Now, when I say I’ve always loved to write, I’m not kidding. I was one of those nerdy kids who loved to write in school --- in elementary, in junior high, and in high school. I was always excited whenever the English teacher would announce that the net assignment was to write a story. And I wrote for myself. At home. In my spare time. But I never made it out of short story country, much less into novella territory. And certainly not into novel country.
(What’s the difference? you ask. Well, I always used to tell my students that short stories tend to range from 2000 to 10,000 words, novellas 10,000 to 50,000 words, and novels anything over 50,000 words. But today’s attention-deficit/challenged youth and educators might say that’s too much. Pffft. I discard them.)

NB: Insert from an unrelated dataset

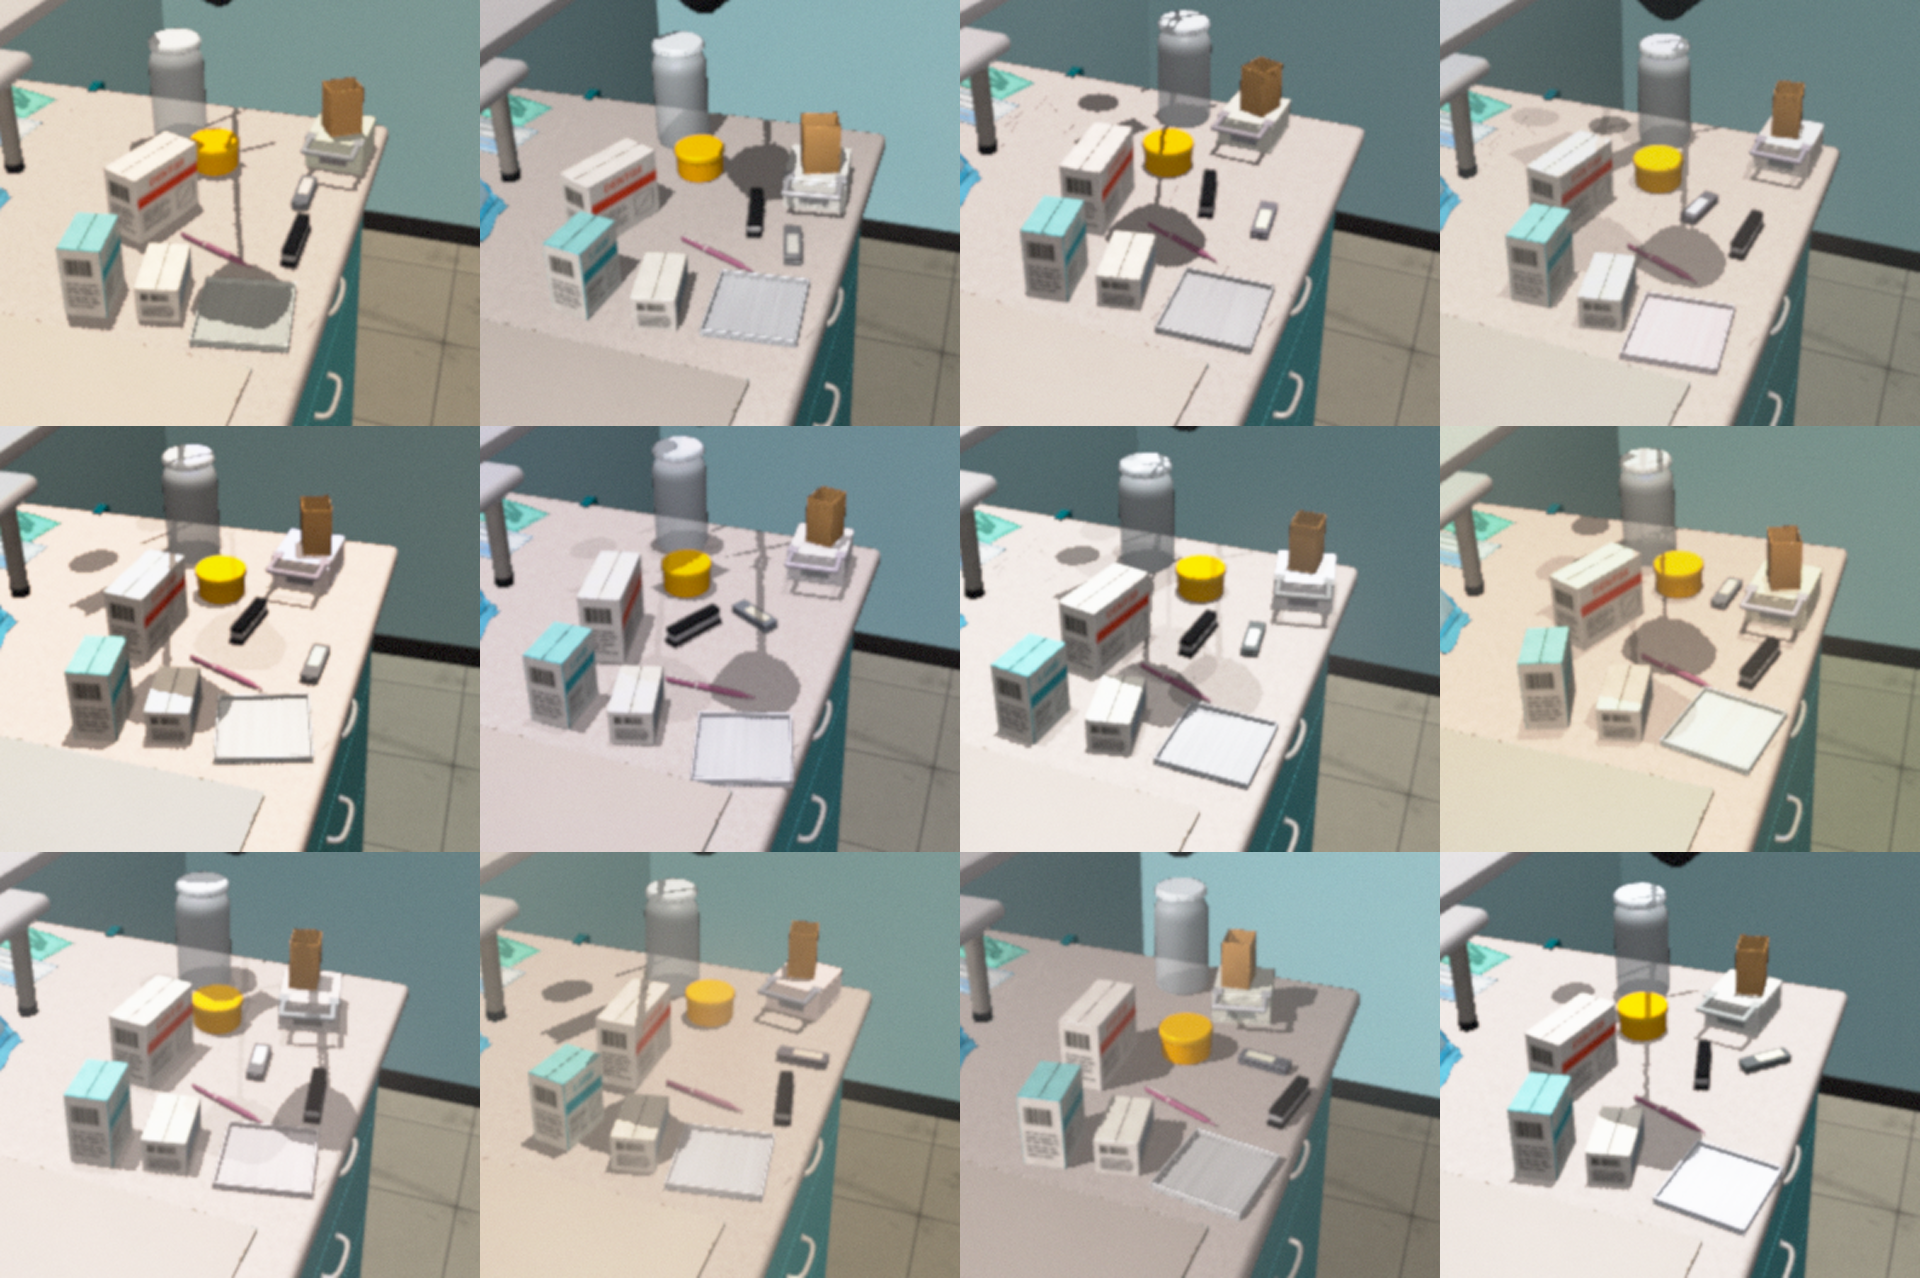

Flash forward thirty years or so. I was teaching English at the high school level and was deeply unhappy at the school where I taught. In the interest of trying to stay professional, let’s just say the school’s administration and I had fundamental, irreconcilable differences of opinion in terms of what constitutes good educational philosophy and good governance. One day after school, as I sat in my empty classroom, I was musing despairingly over how to get out of the toxic atmosphere of the place. I looked idly at the classroom’s exterior wall --- part of it had windows, but there was also a substantial part that was simply blank wall, and I began fantasizing what it would be like if a door suddenly materialized in the wall, a door that could take me away.
I’ve used writing as a self-therapeutic tool many times in my life, and that night I sat down and put that little scenario down on paper. I don’t really know why I was motivated to do that, other than to say that writing about things that trouble me often makes me feel better about them. So, the door appeared, and the teacher (I was writing in third person, not first) opened it. There were, I don’t know, maybe 500 words to the thing. And for some reason, I came back to it a number of times over the next several days. It was like a mental house guest who refused to leave, although even then, I had no sense I was writing a novel. It really wasn’t until my computer informed me my word count was in the neighbourhood of about 14,000 words that I took note and sat back and thought, “Whoa, what’s happening here?”
I reread what I’d written and thought it was a pretty decent story --- and, more importantly, I wanted to find out where the whole thing was going. So, I continued. And it grew and grew and grew… (rather like Professor Tolkien’s remark at the beginning of The Lord of the Rings. Not, I hasten to add, that I am in any way trying to compare myself, a pathetically ordinary mortal, to a literary demigod like Professor T.)
Eventually, several years later (nobody will ever accuse me of writing in haste, but in my own defence, life kept getting in the way of writing), I finished the first draft, and it clocked in at a bloated 202,000 words. Except I didn’t realize at the time that it was bloated. My attitude was rather like a scene from Amadeus, the Oscar winning film about the life of Mozart. At one point in the film, the Austrian emperor tells Mozart there’s ‘too many notes’ in his opera i.e. it’s too long. And Mozart is genuinely bewildered, replying, “I don’t understand, Majesty. There are just as many notes as are required, neither more nor less.’ And I felt much the same about my book. But at the somewhat less than gentle prodding of my wife, I began to change my attitude. And therein began the hardest thing about making the novel (aside from finding the time and the creative energy to shoehorn the thing into my life, as I’ve said): editing it.
But I sat down and started going through it, and as I went, I realized that yes, dammit, there were things that could be trimmed, things that could be cut, things that could be tightened. And as Stephen King recommends, I wound up cutting 10% off that first draft. Then I went back and did some more. And even though I also added elements to the narrative, I eventually wound up with a story of about 186,000 words. A story that was much more tightly written, much less sloppy in its use of verbiage, much better overall.
Nowadays, I actually quite enjoy editing --- which seems a fairly contrarian view among writers, who mostly seem to moan about it. But my favourite part of writing --- then and now --- is watching the story unfold. I may have an idea about what’s going to happen next, but I’ve found it’s only very rarely that things wind up going the way I have planned or anticipated. Why? Because the characters are real people, and they frequently have their own ideas about how things or going to go, and they’re not shy about telling me that no, thanks, they’re not going to do things the way I’ve planned, because they’re doing it their way. C.S. Lewis once said he never actually wrote a book; he was given things to say. And I’d say that writing, at its best, is like that for me, also. It’s wondrous to watch things unfold on a page, not necessarily knowing how things are going to turn out. You feel a whole lot less like an omnipotent Creator, and a whole lot more like an interested observer who can’t wait to see how things wind up.
Which, frankly, sounds more interesting.